English Ad Slogans in Non-Anglophone Countries

This Spiegel article is about German of course, but just replace “Germany” and “German” with “France” and “French” and the outcome is the same.

How Germans Really See English Ad Slogans: English is all the rage in Germany — the height of fashion, except that many people don’t understand it. Consumer groups would like to see the language banned from German ads altogether.

If you spend much time in Germany, it won’t take long before you notice that speaking the language really isn’t that difficult. Any time you’re at a loss for a German word, just throw in some English and move on. For one thing, it’s the height of coolness to sprinkle your German with English. And for another, even if your German friends don’t understand, they’ll smile and nod for fear of looking dumm.

Plus, they do it too. Words like “office” and “meeting” long ago entered the German vocabulary. “Babysitten” and “downloaden” have been adopted. Even the word “people” has been molded to suit the needs of the German language — the term has a negative connotation to indicate folks who are disagreeable and tiresome.

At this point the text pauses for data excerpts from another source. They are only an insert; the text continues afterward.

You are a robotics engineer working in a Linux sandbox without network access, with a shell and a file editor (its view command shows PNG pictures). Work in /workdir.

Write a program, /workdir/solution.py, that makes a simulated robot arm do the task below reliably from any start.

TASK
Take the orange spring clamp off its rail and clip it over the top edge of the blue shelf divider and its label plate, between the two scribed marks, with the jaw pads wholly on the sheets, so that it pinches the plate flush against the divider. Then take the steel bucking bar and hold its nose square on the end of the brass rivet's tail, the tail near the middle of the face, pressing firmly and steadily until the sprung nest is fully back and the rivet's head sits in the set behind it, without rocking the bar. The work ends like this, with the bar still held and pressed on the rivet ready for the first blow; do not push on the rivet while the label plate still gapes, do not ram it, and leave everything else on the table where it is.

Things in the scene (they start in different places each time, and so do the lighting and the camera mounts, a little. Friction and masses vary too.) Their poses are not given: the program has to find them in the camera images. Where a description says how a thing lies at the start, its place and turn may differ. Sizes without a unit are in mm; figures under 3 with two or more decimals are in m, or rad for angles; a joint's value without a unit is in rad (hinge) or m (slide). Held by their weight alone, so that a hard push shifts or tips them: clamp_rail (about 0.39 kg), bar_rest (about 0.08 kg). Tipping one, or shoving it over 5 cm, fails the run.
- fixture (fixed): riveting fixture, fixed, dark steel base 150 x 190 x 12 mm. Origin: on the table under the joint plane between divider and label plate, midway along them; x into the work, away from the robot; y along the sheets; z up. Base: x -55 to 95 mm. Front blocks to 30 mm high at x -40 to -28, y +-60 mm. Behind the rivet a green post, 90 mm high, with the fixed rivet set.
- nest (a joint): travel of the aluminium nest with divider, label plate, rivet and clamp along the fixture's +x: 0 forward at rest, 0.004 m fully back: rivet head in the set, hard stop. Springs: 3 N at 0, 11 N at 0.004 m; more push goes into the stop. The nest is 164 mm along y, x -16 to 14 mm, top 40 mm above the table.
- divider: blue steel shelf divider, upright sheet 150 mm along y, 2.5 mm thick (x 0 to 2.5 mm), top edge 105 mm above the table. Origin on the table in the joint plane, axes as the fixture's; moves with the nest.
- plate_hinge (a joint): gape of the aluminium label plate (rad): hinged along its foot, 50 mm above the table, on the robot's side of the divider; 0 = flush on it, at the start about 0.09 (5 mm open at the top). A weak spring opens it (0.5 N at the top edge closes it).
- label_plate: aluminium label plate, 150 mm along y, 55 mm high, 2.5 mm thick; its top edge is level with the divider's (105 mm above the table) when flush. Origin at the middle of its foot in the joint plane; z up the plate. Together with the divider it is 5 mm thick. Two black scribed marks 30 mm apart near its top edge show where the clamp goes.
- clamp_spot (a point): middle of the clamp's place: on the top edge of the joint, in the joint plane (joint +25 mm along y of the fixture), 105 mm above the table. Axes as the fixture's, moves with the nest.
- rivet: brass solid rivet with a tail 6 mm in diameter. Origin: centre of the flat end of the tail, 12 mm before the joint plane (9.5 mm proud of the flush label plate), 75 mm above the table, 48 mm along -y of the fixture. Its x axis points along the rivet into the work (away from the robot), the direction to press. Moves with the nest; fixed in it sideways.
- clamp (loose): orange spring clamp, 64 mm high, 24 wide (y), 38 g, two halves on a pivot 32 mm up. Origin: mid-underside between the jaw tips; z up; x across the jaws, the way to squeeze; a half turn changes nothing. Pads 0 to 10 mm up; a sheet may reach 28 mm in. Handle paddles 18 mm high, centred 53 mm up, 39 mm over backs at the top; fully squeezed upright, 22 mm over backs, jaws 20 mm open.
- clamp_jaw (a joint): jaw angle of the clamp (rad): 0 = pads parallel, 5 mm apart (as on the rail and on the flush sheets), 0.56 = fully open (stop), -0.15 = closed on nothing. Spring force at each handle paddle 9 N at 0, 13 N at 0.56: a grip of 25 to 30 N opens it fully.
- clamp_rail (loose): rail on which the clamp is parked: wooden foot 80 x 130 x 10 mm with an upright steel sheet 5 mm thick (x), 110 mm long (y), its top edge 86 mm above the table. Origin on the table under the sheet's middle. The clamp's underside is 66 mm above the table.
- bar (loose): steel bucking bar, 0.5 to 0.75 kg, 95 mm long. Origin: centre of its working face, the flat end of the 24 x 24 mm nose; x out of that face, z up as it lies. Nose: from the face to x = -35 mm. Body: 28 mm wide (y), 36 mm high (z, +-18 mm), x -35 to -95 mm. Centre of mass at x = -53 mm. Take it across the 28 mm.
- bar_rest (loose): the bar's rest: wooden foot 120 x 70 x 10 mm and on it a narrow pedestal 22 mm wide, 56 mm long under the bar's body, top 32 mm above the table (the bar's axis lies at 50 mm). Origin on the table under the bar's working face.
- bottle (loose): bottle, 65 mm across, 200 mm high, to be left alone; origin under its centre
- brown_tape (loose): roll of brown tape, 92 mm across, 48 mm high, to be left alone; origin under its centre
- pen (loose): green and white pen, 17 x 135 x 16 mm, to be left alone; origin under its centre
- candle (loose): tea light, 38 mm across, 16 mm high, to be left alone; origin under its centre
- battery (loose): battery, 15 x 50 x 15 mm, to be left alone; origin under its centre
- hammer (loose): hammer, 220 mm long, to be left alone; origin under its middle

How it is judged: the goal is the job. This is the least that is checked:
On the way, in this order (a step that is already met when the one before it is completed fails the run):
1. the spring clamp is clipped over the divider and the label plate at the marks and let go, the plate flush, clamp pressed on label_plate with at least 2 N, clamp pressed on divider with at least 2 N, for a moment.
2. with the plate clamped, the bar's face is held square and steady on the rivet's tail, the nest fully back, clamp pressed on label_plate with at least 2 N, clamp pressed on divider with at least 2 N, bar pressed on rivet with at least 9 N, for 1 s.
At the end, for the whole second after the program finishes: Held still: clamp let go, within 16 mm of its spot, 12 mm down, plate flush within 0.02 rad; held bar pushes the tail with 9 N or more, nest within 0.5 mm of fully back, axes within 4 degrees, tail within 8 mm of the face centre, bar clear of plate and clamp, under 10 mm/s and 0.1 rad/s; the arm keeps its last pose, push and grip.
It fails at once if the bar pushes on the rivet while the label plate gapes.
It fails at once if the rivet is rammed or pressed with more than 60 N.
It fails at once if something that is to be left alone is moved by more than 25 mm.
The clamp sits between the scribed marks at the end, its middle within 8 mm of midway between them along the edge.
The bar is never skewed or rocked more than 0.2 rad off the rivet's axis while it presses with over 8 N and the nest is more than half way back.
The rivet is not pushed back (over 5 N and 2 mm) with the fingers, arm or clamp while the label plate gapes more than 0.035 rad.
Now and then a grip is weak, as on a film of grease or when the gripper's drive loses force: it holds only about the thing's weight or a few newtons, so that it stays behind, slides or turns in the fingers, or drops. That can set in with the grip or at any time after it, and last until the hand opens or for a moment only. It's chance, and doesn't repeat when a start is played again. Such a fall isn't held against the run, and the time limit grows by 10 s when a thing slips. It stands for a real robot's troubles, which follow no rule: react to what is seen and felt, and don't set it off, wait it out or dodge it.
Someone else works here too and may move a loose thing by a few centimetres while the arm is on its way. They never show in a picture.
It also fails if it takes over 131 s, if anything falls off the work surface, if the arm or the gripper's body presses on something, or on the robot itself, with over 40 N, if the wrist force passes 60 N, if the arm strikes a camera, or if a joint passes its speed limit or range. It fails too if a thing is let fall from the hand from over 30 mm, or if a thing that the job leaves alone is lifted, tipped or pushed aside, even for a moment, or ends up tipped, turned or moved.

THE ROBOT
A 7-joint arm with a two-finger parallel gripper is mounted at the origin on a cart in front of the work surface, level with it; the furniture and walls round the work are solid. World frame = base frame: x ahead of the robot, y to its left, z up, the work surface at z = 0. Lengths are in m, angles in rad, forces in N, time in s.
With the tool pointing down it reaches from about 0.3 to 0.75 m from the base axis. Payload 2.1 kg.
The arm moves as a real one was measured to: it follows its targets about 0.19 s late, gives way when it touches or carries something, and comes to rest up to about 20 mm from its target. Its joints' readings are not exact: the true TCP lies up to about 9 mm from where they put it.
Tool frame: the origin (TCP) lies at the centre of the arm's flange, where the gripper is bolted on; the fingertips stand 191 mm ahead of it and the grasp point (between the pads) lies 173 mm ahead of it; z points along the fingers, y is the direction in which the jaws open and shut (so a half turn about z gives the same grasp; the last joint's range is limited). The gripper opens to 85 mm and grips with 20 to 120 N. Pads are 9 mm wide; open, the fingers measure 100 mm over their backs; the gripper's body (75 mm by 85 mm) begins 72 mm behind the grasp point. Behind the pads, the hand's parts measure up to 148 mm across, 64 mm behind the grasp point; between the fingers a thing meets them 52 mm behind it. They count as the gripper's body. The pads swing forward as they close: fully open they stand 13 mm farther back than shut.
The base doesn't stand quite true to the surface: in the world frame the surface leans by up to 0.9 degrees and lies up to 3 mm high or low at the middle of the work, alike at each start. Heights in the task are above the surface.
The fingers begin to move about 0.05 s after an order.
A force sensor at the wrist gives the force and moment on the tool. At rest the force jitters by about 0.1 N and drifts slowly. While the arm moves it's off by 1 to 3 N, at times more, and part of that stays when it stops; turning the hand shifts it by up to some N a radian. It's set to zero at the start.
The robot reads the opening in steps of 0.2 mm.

But when it comes to advertising slogans, the use of English is becoming passé. Some advertisers have realized that many Germans just don’t understand — or even worse, misunderstand — their hip slogans. [...] The Vodafone slogan “Make the Most of Now” has weird associations with fruit juice (“Most”) for many Germans. “Welcome to the Beck’s Experience” didn’t work so well because many thought the last word meant “experiment.” The grand prize for slipshod slogans, though, goes to German television station Sat1, which used the catchphrase “Powered by Emotion.” This was taken by many to be a modern version of “Kraft durch Freude,” the Nazi party’s leisure organization, often translated into English as “strength through joy.”

[...] The German capital has just chosen a new — English language — slogan for the city: “Be Berlin.” But at least that catchphrase doesn’t exclude any part of the population. No one, after all, seems to have the slightest idea what it means.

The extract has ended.